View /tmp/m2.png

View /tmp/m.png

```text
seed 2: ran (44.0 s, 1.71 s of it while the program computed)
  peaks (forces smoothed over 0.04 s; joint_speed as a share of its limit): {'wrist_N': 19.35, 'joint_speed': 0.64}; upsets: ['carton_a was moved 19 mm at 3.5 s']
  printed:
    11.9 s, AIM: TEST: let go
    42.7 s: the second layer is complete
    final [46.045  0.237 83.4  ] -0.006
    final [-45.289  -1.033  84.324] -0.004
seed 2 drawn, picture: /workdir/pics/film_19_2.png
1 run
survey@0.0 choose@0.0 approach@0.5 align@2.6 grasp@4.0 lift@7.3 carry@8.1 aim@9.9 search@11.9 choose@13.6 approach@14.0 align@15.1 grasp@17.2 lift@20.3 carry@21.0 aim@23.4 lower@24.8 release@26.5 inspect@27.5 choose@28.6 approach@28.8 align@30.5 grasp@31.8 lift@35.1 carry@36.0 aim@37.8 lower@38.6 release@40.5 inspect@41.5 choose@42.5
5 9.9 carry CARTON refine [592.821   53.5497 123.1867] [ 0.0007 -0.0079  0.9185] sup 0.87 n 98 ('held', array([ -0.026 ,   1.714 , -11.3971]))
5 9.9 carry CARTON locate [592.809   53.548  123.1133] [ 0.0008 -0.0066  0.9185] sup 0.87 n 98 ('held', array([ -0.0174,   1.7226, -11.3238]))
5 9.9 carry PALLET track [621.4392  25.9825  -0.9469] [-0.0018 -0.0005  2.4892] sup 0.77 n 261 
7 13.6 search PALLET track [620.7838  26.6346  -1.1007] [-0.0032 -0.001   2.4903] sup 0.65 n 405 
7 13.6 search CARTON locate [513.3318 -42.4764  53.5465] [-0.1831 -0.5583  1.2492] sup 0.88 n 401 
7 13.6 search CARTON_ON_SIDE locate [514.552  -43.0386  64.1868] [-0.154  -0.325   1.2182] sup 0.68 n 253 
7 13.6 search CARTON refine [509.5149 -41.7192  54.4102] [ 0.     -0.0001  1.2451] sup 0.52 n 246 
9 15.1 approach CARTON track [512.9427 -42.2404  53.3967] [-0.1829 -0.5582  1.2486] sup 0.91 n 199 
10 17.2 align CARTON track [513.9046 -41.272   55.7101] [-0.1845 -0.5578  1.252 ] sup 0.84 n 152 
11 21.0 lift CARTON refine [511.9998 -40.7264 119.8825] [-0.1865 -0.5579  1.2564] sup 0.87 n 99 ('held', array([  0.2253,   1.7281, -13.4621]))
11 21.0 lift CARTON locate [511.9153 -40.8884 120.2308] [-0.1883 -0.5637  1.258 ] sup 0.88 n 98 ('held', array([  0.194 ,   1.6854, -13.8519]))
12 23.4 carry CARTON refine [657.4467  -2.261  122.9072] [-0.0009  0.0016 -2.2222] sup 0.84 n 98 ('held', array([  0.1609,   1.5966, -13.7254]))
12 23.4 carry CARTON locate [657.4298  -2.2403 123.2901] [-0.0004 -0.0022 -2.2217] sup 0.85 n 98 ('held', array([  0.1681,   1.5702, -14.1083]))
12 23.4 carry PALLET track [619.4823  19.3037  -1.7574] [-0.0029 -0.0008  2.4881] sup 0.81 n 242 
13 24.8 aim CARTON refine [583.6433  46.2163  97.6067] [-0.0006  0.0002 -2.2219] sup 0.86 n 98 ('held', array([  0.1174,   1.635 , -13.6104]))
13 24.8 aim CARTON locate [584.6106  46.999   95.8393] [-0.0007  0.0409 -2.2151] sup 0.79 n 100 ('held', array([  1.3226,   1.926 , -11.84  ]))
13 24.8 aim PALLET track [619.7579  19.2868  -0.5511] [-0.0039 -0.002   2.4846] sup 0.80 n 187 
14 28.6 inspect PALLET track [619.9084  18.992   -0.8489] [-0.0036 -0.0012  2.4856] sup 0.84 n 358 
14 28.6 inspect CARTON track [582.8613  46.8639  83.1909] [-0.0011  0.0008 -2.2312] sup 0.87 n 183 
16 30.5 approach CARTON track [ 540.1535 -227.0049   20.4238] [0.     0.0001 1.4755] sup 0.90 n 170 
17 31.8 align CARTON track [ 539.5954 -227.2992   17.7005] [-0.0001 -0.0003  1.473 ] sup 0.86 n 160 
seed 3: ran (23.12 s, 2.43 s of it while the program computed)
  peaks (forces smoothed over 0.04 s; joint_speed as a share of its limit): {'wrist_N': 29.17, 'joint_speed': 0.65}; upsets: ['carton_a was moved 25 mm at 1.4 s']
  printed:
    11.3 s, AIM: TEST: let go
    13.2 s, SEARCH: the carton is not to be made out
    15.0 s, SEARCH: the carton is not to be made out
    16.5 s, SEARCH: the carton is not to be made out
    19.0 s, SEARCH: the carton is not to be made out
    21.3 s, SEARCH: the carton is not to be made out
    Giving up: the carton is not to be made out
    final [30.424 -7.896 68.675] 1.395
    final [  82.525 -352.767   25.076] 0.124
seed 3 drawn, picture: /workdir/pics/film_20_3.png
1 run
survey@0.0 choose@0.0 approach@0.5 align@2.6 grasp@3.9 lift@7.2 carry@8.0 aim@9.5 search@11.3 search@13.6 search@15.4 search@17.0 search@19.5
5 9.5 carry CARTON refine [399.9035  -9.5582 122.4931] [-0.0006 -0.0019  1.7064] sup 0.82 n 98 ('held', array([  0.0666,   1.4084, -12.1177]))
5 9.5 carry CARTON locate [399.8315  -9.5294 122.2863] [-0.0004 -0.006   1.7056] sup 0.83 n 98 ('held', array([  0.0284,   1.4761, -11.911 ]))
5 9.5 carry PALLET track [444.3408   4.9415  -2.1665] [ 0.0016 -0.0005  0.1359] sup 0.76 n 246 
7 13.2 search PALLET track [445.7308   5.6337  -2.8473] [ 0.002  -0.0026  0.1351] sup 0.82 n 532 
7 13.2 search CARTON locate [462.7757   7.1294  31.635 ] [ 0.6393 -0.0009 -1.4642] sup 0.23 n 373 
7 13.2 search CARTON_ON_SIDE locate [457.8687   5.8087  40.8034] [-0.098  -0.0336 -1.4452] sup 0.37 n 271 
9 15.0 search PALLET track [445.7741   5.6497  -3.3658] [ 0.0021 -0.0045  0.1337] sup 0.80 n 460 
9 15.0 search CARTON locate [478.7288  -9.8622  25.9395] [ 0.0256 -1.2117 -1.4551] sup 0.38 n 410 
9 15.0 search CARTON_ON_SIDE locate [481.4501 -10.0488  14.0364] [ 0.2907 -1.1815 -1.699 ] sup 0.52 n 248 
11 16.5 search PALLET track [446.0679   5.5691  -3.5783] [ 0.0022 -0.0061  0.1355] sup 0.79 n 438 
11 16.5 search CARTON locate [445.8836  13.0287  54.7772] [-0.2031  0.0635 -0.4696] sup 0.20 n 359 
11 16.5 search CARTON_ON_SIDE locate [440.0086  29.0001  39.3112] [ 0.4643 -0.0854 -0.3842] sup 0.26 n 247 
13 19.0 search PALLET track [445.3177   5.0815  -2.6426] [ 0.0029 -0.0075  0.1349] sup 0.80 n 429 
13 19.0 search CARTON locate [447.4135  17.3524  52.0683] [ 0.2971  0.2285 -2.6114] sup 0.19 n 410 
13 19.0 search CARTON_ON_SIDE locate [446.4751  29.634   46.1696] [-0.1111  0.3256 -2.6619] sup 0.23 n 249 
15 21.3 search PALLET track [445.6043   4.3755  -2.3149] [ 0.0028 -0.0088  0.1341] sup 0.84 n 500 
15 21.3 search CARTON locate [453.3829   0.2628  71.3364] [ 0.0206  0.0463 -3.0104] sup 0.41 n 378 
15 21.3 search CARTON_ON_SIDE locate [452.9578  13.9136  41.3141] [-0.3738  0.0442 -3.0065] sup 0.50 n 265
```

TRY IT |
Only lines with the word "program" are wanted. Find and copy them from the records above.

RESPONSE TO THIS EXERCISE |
seed 2: ran (44.0 s, 1.71 s of it while the program computed)
seed 3: ran (23.12 s, 2.43 s of it while the program computed)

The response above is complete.